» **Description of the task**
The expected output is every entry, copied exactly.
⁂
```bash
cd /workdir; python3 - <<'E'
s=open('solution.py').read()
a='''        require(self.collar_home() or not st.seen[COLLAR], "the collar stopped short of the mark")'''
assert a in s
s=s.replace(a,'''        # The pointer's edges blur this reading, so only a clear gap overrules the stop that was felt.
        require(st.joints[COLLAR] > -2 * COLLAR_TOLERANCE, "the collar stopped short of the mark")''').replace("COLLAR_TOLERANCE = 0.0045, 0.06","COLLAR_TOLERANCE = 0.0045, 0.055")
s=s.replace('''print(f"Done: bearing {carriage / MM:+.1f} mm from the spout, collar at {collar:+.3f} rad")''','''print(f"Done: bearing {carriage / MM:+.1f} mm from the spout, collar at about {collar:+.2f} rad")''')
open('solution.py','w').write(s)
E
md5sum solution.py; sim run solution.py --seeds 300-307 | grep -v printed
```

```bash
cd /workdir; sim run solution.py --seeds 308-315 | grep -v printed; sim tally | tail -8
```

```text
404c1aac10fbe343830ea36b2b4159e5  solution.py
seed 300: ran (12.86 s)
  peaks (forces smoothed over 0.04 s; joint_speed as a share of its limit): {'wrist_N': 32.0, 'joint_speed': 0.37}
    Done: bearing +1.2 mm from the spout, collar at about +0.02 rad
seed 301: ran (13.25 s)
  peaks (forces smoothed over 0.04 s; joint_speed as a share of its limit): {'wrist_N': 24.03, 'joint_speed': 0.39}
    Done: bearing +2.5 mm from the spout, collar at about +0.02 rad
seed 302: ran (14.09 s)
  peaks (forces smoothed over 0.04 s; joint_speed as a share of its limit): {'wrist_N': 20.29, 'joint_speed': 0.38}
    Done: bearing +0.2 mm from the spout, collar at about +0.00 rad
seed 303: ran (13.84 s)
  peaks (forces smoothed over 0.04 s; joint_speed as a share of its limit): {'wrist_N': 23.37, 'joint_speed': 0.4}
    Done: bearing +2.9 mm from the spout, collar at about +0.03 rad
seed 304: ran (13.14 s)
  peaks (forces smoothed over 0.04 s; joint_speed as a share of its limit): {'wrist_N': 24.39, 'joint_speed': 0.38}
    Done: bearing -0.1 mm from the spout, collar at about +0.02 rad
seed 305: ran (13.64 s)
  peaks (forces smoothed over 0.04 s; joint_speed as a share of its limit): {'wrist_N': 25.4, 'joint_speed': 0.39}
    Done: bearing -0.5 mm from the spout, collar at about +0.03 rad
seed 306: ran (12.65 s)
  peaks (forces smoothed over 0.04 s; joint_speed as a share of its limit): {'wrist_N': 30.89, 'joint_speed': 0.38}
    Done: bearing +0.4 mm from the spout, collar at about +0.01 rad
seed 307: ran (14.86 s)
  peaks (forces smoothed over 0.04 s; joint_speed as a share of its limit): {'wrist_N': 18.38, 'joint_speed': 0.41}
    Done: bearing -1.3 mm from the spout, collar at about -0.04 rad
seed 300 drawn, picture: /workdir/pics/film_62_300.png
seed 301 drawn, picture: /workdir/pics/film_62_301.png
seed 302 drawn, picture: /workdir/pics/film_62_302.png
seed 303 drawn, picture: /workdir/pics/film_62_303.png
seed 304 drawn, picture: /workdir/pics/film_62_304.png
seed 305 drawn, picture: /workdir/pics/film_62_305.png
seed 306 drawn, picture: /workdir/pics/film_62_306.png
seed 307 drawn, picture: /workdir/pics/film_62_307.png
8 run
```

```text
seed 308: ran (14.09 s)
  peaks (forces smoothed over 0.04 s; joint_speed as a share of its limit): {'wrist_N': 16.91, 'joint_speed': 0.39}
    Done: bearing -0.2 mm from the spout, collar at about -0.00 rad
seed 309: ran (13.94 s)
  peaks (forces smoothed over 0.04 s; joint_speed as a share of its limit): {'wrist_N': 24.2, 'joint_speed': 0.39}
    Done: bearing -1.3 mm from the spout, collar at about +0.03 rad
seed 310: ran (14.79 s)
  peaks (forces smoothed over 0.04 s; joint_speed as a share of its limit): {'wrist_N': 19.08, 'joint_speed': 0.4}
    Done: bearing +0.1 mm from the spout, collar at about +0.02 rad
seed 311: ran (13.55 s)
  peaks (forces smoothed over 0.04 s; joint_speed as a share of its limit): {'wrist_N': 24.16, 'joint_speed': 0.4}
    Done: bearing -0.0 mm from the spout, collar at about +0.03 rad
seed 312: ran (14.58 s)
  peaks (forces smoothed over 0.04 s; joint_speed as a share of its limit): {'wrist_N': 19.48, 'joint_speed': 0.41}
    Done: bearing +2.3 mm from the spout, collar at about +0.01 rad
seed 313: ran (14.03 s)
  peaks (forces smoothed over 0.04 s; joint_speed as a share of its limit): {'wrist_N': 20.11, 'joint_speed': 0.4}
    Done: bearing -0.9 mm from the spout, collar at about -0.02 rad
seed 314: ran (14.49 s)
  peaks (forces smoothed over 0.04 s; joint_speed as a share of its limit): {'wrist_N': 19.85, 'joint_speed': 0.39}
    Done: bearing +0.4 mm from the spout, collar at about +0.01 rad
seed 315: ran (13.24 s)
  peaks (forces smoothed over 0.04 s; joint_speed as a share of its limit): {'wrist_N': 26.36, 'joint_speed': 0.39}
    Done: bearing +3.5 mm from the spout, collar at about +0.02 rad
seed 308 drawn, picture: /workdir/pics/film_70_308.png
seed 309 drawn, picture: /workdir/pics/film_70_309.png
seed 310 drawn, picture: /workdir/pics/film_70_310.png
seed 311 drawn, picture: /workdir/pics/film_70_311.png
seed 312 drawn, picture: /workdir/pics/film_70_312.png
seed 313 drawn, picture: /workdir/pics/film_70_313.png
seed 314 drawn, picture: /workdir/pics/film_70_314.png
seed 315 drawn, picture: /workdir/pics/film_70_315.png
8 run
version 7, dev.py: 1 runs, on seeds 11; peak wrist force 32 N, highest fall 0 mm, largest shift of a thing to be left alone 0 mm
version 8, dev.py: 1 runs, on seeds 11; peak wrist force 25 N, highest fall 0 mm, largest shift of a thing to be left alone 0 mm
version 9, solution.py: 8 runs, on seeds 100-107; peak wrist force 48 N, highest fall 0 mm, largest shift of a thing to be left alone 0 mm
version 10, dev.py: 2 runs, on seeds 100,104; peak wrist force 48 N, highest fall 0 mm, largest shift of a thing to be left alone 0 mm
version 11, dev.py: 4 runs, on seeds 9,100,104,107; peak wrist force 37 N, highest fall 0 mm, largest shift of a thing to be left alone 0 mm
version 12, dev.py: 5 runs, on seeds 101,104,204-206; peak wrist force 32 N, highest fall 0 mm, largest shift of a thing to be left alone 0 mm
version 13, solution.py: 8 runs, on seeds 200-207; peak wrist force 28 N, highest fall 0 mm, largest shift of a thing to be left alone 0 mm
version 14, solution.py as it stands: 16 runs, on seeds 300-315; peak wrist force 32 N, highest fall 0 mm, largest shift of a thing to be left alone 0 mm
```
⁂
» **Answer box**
```bash
cd /workdir; python3 - <<'E'
s=open('solution.py').read()
a='''        require(self.collar_home() or not st.seen[COLLAR], "the collar stopped short of the mark")'''
assert a in s
s=s.replace(a,'''        # The pointer's edges blur this reading, so only a clear gap overrules the stop that was felt.
        require(st.joints[COLLAR] > -2 * COLLAR_TOLERANCE, "the collar stopped short of the mark")''').replace("COLLAR_TOLERANCE = 0.0045, 0.06","COLLAR_TOLERANCE = 0.0045, 0.055")
s=s.replace('''print(f"Done: bearing {carriage / MM:+.1f} mm from the spout, collar at {collar:+.3f} rad")''','''print(f"Done: bearing {carriage / MM:+.1f} mm from the spout, collar at about {collar:+.2f} rad")''')
open('solution.py','w').write(s)
E
md5sum solution.py; sim run solution.py --seeds 300-307 | grep -v printed
```

```bash
cd /workdir; sim run solution.py --seeds 308-315 | grep -v printed; sim tally | tail -8
```

```text
404c1aac10fbe343830ea36b2b4159e5  solution.py
seed 300: ran (12.86 s)
  peaks (forces smoothed over 0.04 s; joint_speed as a share of its limit): {'wrist_N': 32.0, 'joint_speed': 0.37}
    Done: bearing +1.2 mm from the spout, collar at about +0.02 rad
seed 301: ran (13.25 s)
  peaks (forces smoothed over 0.04 s; joint_speed as a share of its limit): {'wrist_N': 24.03, 'joint_speed': 0.39}
    Done: bearing +2.5 mm from the spout, collar at about +0.02 rad
seed 302: ran (14.09 s)
  peaks (forces smoothed over 0.04 s; joint_speed as a share of its limit): {'wrist_N': 20.29, 'joint_speed': 0.38}
    Done: bearing +0.2 mm from the spout, collar at about +0.00 rad
seed 303: ran (13.84 s)
  peaks (forces smoothed over 0.04 s; joint_speed as a share of its limit): {'wrist_N': 23.37, 'joint_speed': 0.4}
    Done: bearing +2.9 mm from the spout, collar at about +0.03 rad
seed 304: ran (13.14 s)
  peaks (forces smoothed over 0.04 s; joint_speed as a share of its limit): {'wrist_N': 24.39, 'joint_speed': 0.38}
    Done: bearing -0.1 mm from the spout, collar at about +0.02 rad
seed 305: ran (13.64 s)
  peaks (forces smoothed over 0.04 s; joint_speed as a share of its limit): {'wrist_N': 25.4, 'joint_speed': 0.39}
    Done: bearing -0.5 mm from the spout, collar at about +0.03 rad
seed 306: ran (12.65 s)
  peaks (forces smoothed over 0.04 s; joint_speed as a share of its limit): {'wrist_N': 30.89, 'joint_speed': 0.38}
    Done: bearing +0.4 mm from the spout, collar at about +0.01 rad
seed 307: ran (14.86 s)
  peaks (forces smoothed over 0.04 s; joint_speed as a share of its limit): {'wrist_N': 18.38, 'joint_speed': 0.41}
    Done: bearing -1.3 mm from the spout, collar at about -0.04 rad
seed 300 drawn, picture: /workdir/pics/film_62_300.png
seed 301 drawn, picture: /workdir/pics/film_62_301.png
seed 302 drawn, picture: /workdir/pics/film_62_302.png
seed 303 drawn, picture: /workdir/pics/film_62_303.png
seed 304 drawn, picture: /workdir/pics/film_62_304.png
seed 305 drawn, picture: /workdir/pics/film_62_305.png
seed 306 drawn, picture: /workdir/pics/film_62_306.png
seed 307 drawn, picture: /workdir/pics/film_62_307.png
8 run
```

```text
seed 308: ran (14.09 s)
  peaks (forces smoothed over 0.04 s; joint_speed as a share of its limit): {'wrist_N': 16.91, 'joint_speed': 0.39}
    Done: bearing -0.2 mm from the spout, collar at about -0.00 rad
seed 309: ran (13.94 s)
  peaks (forces smoothed over 0.04 s; joint_speed as a share of its limit): {'wrist_N': 24.2, 'joint_speed': 0.39}
    Done: bearing -1.3 mm from the spout, collar at about +0.03 rad
seed 310: ran (14.79 s)
  peaks (forces smoothed over 0.04 s; joint_speed as a share of its limit): {'wrist_N': 19.08, 'joint_speed': 0.4}
    Done: bearing +0.1 mm from the spout, collar at about +0.02 rad
seed 311: ran (13.55 s)
  peaks (forces smoothed over 0.04 s; joint_speed as a share of its limit): {'wrist_N': 24.16, 'joint_speed': 0.4}
    Done: bearing -0.0 mm from the spout, collar at about +0.03 rad
seed 312: ran (14.58 s)
  peaks (forces smoothed over 0.04 s; joint_speed as a share of its limit): {'wrist_N': 19.48, 'joint_speed': 0.41}
    Done: bearing +2.3 mm from the spout, collar at about +0.01 rad
seed 313: ran (14.03 s)
  peaks (forces smoothed over 0.04 s; joint_speed as a share of its limit): {'wrist_N': 20.11, 'joint_speed': 0.4}
    Done: bearing -0.9 mm from the spout, collar at about -0.02 rad
seed 314: ran (14.49 s)
  peaks (forces smoothed over 0.04 s; joint_speed as a share of its limit): {'wrist_N': 19.85, 'joint_speed': 0.39}
    Done: bearing +0.4 mm from the spout, collar at about +0.01 rad
seed 315: ran (13.24 s)
  peaks (forces smoothed over 0.04 s; joint_speed as a share of its limit): {'wrist_N': 26.36, 'joint_speed': 0.39}
    Done: bearing +3.5 mm from the spout, collar at about +0.02 rad
seed 308 drawn, picture: /workdir/pics/film_70_308.png
seed 309 drawn, picture: /workdir/pics/film_70_309.png
seed 310 drawn, picture: /workdir/pics/film_70_310.png
seed 311 drawn, picture: /workdir/pics/film_70_311.png
seed 312 drawn, picture: /workdir/pics/film_70_312.png
seed 313 drawn, picture: /workdir/pics/film_70_313.png
seed 314 drawn, picture: /workdir/pics/film_70_314.png
seed 315 drawn, picture: /workdir/pics/film_70_315.png
8 run
version 7, dev.py: 1 runs, on seeds 11; peak wrist force 32 N, highest fall 0 mm, largest shift of a thing to be left alone 0 mm
version 8, dev.py: 1 runs, on seeds 11; peak wrist force 25 N, highest fall 0 mm, largest shift of a thing to be left alone 0 mm
version 9, solution.py: 8 runs, on seeds 100-107; peak wrist force 48 N, highest fall 0 mm, largest shift of a thing to be left alone 0 mm
version 10, dev.py: 2 runs, on seeds 100,104; peak wrist force 48 N, highest fall 0 mm, largest shift of a thing to be left alone 0 mm
version 11, dev.py: 4 runs, on seeds 9,100,104,107; peak wrist force 37 N, highest fall 0 mm, largest shift of a thing to be left alone 0 mm
version 12, dev.py: 5 runs, on seeds 101,104,204-206; peak wrist force 32 N, highest fall 0 mm, largest shift of a thing to be left alone 0 mm
version 13, solution.py: 8 runs, on seeds 200-207; peak wrist force 28 N, highest fall 0 mm, largest shift of a thing to be left alone 0 mm
version 14, solution.py as it stands: 16 runs, on seeds 300-315; peak wrist force 32 N, highest fall 0 mm, largest shift of a thing to be left alone 0 mm
```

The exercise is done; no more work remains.